The call method also allows you to call a method with arguments too. The syntax is call(thisArg, arg1, /* …, */ argN) For example, we want to call our method calcAverage method but with different values for dailyEarnings. Remember that calcAverageEarning is a function that accepts an array parameter called earnings. So we can also call the method in this way.

const arr = [200, 1200, 2135, 500, 1000, 600, 800];
const earnings = dominoes.calcAverageEarning;
earnings.call(galaxyPizza, arr);

It will work the same way, except this time we're passing in our own earnings value rather than using the default one from the object because the call method allows for you to pass in arguments too.

The Apply Method.

The Apply method does the same job that call does, except it accepts an array of arguments instead with this syntax apply(thisArg, argsArray)

Let's modify our calcAverageEarning method to accept an additional parameter called name.

const dominoes = {
  name: 'Dominos',
  dailyEarnings: [2300, 1900, 3000, 1000, 4000, 4920, 9828],
  calcAverageEarning(
    earnings = this.dailyEarnings,
    restuarantName = this.name
  ) {
    let sum = 0;
    for (let i = 0; i < earnings.length; i++) {
      sum += earnings[i];
    }
    this.average = `The average ${restuarantName} earns in a week is ${Math.round(
      sum / earnings.length
    )}`;
    return this.average;
  },
};

Hence, we can use the apply method this way

earnings.apply(galaxyPizza, [arr, 'Galaxy Pizza']);

With the first argument being the array we defined earlier, and the second argument being the name of the restaurant.

The Bind Method.

The bind method also works like the call and apply method with the syntax bind(thisArg, arg1, arg2, /* …, */ argN). The difference is bind returns a new function and does not immediately call the function.

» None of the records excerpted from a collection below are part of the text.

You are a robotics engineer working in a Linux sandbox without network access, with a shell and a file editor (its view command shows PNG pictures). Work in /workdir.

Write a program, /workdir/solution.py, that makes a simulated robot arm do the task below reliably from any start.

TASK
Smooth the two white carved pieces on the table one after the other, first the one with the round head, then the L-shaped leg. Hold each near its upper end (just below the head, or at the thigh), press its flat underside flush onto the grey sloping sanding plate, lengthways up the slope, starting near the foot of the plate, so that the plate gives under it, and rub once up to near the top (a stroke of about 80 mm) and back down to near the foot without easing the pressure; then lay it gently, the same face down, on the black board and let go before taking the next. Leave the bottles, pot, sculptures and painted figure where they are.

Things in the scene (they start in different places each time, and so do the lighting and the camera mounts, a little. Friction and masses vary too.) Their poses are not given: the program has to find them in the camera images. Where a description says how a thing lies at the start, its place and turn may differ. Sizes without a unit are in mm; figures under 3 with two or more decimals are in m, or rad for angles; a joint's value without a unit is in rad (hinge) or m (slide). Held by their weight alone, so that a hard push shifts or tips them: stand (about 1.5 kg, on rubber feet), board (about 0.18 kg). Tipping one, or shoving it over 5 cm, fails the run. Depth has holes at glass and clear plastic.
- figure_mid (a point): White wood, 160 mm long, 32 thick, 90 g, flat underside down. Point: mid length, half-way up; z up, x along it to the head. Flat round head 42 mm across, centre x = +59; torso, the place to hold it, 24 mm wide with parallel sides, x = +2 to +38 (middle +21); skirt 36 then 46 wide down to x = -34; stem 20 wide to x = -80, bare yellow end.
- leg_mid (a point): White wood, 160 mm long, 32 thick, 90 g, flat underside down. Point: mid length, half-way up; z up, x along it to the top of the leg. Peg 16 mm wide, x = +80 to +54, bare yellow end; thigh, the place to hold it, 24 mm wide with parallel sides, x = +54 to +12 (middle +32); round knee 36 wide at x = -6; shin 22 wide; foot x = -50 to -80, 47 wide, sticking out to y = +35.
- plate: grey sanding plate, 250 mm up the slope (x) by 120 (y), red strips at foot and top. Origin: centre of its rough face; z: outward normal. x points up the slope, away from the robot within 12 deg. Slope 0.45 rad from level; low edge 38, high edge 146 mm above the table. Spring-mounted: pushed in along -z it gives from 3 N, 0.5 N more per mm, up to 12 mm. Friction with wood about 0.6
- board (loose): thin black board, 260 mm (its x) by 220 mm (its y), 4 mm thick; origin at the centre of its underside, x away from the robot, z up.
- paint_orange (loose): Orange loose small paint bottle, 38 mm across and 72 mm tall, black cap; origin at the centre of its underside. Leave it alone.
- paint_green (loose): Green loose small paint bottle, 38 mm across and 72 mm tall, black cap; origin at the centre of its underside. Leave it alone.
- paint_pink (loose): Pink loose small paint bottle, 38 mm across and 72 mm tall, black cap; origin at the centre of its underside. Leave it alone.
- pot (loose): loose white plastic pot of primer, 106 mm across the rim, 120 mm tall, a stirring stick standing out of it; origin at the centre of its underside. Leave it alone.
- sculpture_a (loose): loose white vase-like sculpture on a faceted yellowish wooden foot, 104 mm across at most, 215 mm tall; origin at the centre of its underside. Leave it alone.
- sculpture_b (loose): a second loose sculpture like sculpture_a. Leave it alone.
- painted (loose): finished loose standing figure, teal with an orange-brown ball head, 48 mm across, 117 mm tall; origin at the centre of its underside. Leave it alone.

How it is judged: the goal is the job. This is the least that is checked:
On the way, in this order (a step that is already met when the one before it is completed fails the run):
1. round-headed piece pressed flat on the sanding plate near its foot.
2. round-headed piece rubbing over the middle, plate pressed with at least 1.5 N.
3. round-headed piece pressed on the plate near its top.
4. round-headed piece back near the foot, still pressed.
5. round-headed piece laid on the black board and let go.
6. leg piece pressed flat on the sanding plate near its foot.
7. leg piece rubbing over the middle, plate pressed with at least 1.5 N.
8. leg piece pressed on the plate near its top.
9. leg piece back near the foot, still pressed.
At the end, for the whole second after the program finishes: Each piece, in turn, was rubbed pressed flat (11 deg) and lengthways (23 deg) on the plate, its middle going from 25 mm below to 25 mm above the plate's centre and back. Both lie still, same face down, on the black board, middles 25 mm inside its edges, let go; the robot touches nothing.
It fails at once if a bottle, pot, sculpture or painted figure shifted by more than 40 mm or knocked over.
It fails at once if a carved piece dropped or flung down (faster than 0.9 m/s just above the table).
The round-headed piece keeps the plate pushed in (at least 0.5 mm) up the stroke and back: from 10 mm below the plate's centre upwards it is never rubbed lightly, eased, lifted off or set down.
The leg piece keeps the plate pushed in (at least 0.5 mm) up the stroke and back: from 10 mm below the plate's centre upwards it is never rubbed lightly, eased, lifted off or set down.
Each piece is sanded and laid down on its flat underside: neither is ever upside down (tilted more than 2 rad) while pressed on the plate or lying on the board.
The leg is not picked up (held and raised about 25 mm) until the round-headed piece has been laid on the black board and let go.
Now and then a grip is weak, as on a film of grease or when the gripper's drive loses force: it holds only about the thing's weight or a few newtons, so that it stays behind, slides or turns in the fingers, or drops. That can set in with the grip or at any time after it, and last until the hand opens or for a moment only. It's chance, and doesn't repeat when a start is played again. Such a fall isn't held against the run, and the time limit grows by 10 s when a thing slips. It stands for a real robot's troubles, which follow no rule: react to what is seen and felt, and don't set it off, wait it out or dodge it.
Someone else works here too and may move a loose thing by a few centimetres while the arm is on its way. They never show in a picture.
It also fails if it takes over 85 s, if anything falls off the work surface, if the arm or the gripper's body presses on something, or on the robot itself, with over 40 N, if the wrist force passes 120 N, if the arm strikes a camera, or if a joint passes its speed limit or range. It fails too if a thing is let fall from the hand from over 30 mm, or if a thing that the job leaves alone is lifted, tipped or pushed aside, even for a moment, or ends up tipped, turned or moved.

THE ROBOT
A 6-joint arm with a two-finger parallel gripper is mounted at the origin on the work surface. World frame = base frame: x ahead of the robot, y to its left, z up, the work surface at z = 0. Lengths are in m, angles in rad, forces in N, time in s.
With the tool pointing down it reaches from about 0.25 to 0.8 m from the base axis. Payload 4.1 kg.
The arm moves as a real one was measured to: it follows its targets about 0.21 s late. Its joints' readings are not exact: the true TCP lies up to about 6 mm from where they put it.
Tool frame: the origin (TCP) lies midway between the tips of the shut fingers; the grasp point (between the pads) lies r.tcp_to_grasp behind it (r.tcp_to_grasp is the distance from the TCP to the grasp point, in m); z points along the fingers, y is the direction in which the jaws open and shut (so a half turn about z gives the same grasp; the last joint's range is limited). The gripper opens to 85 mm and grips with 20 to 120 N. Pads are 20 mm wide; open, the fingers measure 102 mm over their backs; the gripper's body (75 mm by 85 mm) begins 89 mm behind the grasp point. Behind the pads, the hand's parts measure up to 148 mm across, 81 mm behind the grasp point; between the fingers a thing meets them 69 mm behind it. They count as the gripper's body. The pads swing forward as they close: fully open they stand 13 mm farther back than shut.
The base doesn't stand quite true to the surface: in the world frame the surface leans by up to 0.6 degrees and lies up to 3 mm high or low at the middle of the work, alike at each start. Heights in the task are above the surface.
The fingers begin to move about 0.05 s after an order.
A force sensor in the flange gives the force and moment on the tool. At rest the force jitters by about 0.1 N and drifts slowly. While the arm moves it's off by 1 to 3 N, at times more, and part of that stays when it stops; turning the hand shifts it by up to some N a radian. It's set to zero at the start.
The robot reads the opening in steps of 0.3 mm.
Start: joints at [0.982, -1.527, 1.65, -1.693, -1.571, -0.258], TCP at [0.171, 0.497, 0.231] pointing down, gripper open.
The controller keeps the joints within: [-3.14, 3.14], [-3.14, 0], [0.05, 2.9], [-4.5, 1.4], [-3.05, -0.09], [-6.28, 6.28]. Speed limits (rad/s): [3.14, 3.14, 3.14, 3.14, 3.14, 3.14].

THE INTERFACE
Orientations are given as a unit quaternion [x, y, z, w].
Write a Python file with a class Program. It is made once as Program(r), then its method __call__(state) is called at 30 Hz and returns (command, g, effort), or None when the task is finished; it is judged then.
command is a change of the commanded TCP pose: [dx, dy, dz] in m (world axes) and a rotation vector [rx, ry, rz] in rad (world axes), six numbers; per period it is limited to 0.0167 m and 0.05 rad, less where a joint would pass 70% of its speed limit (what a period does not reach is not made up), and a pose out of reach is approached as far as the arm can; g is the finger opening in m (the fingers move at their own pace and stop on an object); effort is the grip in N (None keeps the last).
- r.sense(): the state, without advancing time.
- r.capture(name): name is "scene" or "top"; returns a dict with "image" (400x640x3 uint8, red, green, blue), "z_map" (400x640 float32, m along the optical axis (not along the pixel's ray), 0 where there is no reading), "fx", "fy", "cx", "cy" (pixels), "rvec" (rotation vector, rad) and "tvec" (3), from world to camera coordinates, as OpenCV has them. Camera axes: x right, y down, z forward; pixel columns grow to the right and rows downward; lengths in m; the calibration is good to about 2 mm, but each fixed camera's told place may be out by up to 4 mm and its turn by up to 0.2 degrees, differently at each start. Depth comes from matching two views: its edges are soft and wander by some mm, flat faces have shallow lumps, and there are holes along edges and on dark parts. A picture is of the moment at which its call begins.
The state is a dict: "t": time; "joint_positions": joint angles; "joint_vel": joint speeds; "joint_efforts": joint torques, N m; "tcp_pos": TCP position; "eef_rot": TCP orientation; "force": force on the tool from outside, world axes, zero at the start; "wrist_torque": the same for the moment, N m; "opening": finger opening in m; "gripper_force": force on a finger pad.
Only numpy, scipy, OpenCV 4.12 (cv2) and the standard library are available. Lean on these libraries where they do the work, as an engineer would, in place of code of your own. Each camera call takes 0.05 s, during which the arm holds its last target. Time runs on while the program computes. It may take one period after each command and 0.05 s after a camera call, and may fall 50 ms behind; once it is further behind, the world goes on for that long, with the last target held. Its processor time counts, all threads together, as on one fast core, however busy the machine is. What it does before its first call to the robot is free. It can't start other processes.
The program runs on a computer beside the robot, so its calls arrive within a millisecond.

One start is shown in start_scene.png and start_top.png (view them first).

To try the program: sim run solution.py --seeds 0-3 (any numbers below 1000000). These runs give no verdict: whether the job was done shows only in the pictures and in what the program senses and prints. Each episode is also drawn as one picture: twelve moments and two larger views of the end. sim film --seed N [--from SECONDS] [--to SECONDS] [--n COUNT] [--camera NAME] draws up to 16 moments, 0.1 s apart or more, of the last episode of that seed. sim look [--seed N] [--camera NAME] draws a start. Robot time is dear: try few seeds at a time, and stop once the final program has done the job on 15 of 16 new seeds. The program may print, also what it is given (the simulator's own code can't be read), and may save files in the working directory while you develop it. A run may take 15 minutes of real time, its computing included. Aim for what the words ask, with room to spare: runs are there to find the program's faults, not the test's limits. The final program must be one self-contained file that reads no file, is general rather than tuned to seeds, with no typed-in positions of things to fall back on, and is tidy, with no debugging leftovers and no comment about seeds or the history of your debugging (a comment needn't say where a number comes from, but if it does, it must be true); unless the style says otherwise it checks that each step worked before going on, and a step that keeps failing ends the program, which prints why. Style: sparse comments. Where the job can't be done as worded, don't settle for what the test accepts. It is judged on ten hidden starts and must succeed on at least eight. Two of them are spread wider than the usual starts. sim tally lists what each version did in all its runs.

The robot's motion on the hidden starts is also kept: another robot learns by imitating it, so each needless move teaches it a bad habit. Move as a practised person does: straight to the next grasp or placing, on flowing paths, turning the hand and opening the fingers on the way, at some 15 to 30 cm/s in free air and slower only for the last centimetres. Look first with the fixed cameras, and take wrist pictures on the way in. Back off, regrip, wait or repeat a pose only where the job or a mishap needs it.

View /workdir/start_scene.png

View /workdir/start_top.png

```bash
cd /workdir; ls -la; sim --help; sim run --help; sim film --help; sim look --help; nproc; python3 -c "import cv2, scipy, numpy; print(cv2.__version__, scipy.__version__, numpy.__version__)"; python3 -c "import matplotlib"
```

const galaxyPizzaEarnings = earnings.bind(galaxyPizza);
galaxyPizzaEarnings();

Bind also accepts arguments.

Conclusion.

We've learnt how the call, bind and apply methods can call methods from another object by manually setting our this keyword to it. We can also pass arguments through them and we've learnt that call and bind accepts arguments seperated by commas and applyaccepts an array of arguments.

The difference between call, apply and bind is that call and apply calls the function instantly while bind returns a new function that's a copy of the method.